La marea comenzaba a subir y una ola le salpicó la cara cuando se agachó para comprobar que Gillian seguía respirando. La larga melena de la mujer estaba adornada con trozos de algas. Polly soltó una palabrota cuando Gillian se le escurrió de las manos, pero la mujer no recuperó el conocimiento, y eso hizo que el pánico amenazara con apoderarse de ella, al pensar que su duro trabajo podía haber sido en vano. La luz del faro pasó de nuevo sobre ellas y se preguntó si podrían verla desde allí arriba. Después, recordó que a esas alturas nadie manejaba el faro. Todos eran automáticos. No había ayuda por ninguna parte. ¡Joder! Debería haber alguien allí arriba para hacer sonar la alarma cuando pasaba algo así.
La luz consiguió darle un nuevo impulso de alguna manera, lo suficiente para subir a Gillian hasta el muelle. No quería pensar en los moratones que le iban a salir, pero a partir de ese punto todo fue más fácil, ya que las olas no las alcanzaban y no sentía el gélido roce del agua en los tobillos.

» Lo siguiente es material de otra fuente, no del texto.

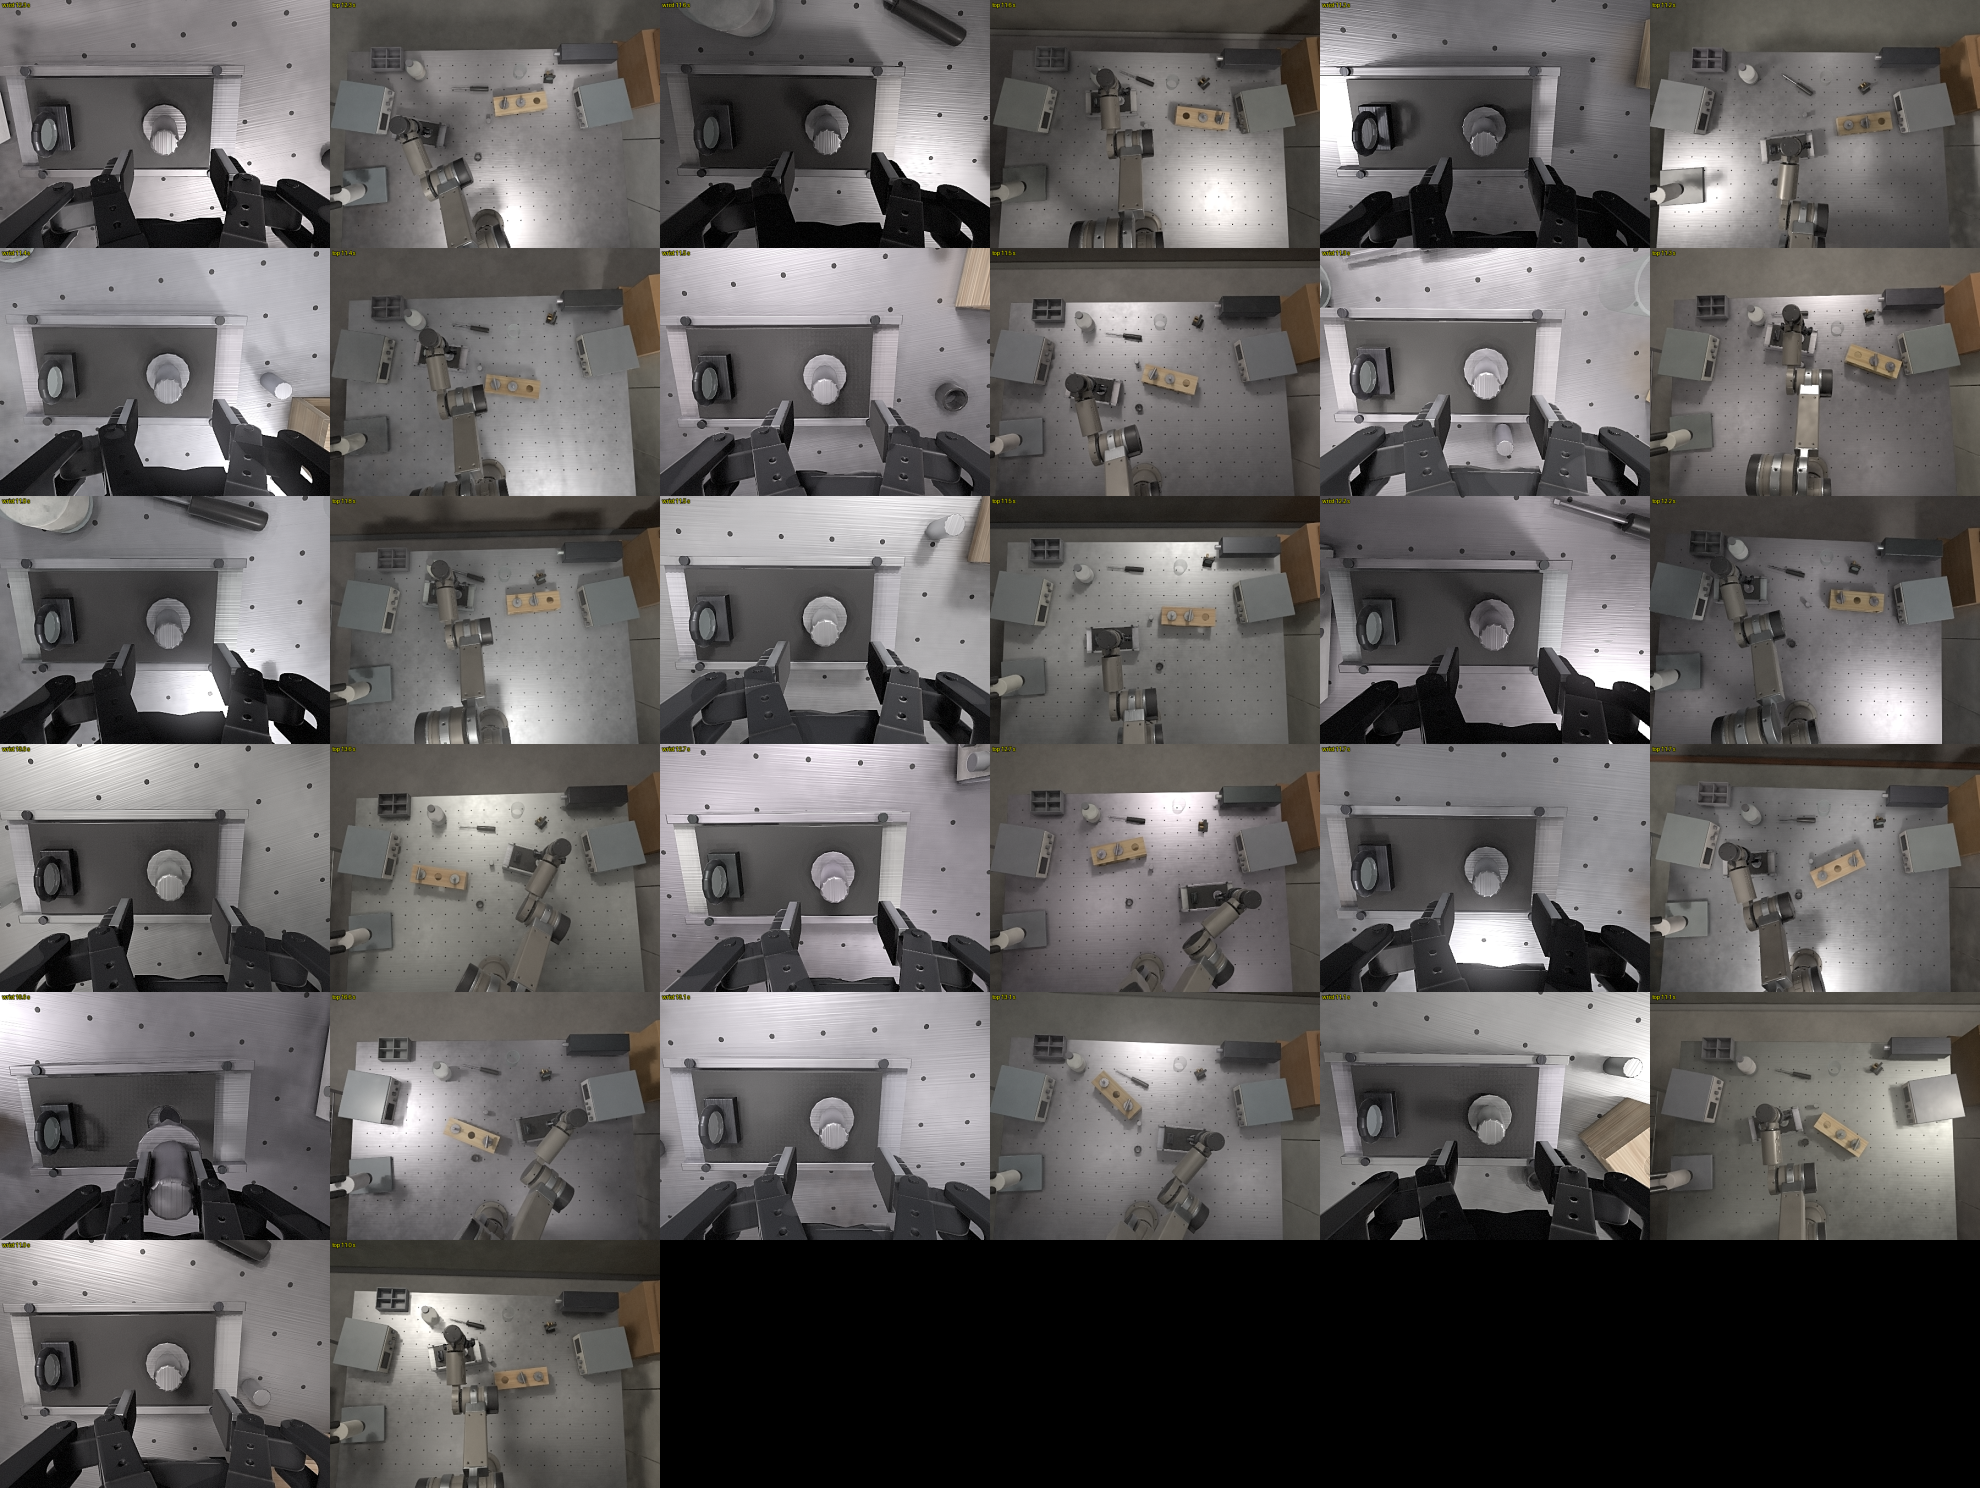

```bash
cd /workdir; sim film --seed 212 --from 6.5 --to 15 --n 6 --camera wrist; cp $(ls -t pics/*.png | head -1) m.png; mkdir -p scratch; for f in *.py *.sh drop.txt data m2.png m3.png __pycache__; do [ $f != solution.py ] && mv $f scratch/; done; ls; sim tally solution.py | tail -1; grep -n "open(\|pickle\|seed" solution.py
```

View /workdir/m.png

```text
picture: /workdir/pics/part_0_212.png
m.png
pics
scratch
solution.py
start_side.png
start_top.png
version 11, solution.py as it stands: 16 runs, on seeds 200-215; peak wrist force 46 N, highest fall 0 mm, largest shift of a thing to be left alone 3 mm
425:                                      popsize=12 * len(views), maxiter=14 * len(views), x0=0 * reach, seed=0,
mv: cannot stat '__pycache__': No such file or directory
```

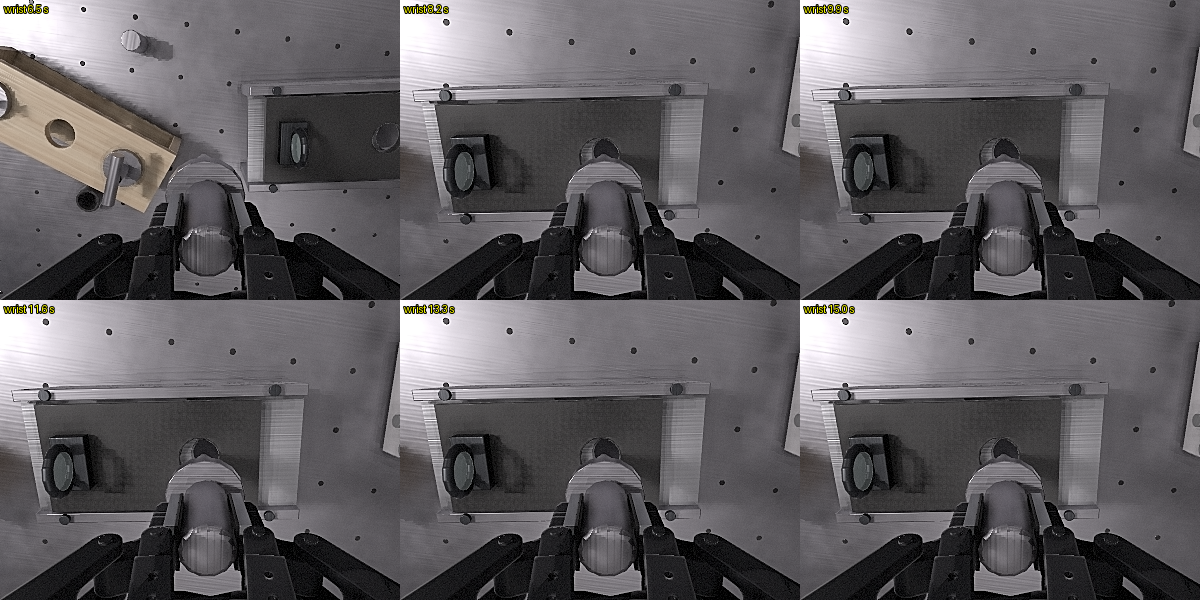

Cuando por fin llegó arriba del todo, se inclinó para recuperar el aliento. Se preguntó qué podía hacer. ¿Por qué narices no tenía los números de teléfono de los pescadores? Claro que, de todas formas, tampoco estaban allí, se recordó. Estaban a millas de distancia de cualquier antena telefónica, de cualquier signo de civilización, en mitad del Mar de Irlanda.
Echó otro vistazo al pueblo desierto mientras se quitaba el chaquetón para cubrir a Gillian, que estaba totalmente empapada. Necesitaba ayuda y rápido, y tener que explicar lo sucedido a los recelosos habitantes del pueblo le llevaría demasiado tiempo.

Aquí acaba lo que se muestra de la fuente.